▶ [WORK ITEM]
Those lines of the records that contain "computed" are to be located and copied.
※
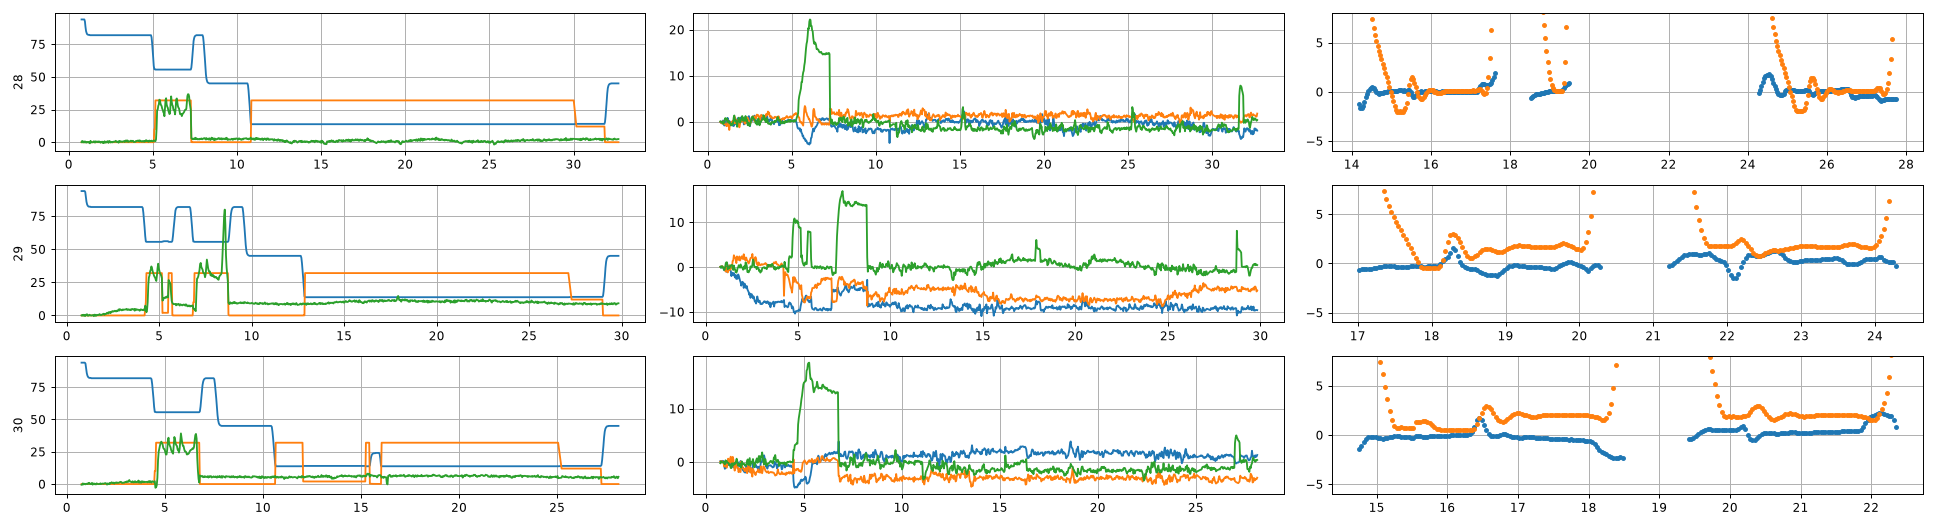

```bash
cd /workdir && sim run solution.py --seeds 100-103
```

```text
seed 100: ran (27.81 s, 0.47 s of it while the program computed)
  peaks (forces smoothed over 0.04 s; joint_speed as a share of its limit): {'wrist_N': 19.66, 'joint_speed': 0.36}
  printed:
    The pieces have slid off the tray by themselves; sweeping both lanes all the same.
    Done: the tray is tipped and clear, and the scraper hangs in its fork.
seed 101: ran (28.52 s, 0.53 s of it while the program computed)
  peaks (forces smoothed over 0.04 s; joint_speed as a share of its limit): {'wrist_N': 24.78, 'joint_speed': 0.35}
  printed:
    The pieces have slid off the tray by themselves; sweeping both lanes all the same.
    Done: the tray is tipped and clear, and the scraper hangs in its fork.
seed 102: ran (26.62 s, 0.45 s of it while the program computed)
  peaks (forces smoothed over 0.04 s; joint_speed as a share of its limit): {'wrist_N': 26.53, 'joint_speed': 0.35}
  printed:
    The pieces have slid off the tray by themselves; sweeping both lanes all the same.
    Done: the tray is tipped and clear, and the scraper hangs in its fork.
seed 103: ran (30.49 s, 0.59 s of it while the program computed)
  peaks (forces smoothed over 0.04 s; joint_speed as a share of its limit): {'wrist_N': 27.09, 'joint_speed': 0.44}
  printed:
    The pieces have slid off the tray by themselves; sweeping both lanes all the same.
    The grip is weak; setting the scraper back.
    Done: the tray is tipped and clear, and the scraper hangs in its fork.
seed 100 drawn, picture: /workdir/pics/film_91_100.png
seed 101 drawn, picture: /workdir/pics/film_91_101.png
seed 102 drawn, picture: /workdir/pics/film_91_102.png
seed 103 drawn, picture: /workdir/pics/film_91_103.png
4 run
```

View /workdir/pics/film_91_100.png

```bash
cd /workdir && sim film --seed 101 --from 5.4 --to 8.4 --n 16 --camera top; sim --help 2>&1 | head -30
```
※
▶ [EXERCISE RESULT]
seed 100: ran (27.81 s, 0.47 s of it while the program computed)
seed 101: ran (28.52 s, 0.53 s of it while the program computed)
seed 102: ran (26.62 s, 0.45 s of it while the program computed)
seed 103: ran (30.49 s, 0.59 s of it while the program computed)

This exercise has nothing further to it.